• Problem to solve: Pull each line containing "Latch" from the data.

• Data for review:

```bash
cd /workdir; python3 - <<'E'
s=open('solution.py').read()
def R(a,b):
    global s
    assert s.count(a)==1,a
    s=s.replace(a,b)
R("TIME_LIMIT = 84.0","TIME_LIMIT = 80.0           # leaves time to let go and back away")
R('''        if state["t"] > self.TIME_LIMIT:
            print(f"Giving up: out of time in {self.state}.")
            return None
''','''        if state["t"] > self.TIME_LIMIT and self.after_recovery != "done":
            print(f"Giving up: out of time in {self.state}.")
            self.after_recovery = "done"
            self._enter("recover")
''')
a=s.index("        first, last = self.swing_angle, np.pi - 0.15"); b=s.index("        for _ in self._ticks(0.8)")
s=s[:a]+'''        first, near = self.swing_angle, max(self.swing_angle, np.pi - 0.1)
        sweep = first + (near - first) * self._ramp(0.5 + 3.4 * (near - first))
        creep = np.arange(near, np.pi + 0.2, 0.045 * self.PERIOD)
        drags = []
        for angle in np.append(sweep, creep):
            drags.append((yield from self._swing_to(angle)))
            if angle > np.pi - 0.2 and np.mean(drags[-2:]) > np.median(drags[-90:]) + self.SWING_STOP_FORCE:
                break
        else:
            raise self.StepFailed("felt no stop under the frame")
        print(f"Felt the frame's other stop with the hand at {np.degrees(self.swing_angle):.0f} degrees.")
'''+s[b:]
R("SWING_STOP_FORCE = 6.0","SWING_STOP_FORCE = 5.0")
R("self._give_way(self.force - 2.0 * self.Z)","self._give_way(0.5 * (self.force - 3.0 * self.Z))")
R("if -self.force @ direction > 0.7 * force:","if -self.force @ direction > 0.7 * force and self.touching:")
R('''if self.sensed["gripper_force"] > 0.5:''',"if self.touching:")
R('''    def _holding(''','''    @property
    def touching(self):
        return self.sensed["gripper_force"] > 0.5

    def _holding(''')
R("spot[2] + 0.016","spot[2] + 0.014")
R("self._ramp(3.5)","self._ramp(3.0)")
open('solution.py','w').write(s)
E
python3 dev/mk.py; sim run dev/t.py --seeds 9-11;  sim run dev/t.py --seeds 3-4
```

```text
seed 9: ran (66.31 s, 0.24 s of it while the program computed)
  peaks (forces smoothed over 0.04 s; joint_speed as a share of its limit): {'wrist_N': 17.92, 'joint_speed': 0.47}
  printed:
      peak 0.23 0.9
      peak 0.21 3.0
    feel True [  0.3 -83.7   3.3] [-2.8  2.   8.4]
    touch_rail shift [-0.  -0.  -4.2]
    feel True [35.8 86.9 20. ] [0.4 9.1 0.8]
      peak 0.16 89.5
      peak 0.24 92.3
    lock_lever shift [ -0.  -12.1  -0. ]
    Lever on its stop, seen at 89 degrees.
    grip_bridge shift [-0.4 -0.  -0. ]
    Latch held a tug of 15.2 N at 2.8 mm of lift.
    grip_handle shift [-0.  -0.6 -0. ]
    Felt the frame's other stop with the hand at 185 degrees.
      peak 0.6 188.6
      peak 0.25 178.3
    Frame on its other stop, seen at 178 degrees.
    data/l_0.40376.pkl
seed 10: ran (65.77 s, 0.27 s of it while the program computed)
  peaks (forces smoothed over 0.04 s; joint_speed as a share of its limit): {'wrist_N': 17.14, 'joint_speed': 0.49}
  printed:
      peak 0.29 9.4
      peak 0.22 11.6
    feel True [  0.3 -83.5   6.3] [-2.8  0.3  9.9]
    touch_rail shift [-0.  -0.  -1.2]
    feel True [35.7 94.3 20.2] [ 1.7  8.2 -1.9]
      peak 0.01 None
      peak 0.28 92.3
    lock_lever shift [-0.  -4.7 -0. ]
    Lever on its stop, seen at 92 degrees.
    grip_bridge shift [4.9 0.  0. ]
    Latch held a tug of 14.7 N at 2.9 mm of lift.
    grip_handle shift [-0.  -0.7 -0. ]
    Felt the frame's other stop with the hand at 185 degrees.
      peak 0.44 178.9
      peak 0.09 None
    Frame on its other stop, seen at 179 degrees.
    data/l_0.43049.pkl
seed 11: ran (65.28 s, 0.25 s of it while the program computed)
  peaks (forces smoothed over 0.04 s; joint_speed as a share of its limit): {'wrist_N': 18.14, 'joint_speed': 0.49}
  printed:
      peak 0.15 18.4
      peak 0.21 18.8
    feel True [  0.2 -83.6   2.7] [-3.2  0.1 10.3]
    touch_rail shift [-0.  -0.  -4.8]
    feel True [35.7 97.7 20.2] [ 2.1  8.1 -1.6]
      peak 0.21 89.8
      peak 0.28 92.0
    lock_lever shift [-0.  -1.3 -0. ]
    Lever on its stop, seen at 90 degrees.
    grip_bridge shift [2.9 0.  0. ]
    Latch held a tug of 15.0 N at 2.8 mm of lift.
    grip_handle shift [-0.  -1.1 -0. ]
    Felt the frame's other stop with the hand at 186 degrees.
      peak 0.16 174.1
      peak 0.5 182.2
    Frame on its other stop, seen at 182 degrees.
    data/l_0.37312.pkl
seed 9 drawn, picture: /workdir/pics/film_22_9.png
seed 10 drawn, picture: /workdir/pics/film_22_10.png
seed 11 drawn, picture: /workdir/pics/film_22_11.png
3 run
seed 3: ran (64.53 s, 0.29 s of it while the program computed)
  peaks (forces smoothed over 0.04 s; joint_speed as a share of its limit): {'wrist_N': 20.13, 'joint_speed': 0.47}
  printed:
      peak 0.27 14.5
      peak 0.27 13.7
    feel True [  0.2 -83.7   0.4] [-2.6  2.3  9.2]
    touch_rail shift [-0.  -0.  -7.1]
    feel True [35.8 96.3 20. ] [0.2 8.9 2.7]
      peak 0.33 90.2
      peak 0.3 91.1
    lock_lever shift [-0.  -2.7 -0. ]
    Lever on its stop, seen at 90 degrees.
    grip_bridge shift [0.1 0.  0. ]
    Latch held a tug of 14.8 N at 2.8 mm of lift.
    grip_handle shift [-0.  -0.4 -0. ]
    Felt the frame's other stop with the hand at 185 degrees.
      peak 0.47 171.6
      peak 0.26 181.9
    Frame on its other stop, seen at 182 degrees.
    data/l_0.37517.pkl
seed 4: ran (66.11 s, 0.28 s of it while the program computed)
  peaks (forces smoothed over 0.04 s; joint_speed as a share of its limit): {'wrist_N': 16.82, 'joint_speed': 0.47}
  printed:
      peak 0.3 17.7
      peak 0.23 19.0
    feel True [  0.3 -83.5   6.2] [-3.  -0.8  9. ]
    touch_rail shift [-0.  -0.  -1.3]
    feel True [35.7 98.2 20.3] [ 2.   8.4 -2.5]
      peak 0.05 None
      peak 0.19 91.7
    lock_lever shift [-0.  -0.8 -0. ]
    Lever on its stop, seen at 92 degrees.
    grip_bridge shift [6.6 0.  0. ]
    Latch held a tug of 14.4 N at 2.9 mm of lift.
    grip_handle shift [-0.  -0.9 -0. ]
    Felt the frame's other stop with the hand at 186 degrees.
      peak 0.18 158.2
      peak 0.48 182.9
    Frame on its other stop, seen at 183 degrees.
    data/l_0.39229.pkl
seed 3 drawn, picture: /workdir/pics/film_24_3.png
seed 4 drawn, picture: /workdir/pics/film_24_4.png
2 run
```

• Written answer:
    Latch held a tug of 15.2 N at 2.8 mm of lift.
    Latch held a tug of 14.7 N at 2.9 mm of lift.
    Latch held a tug of 15.0 N at 2.8 mm of lift.
    Latch held a tug of 14.8 N at 2.8 mm of lift.
    Latch held a tug of 14.4 N at 2.9 mm of lift.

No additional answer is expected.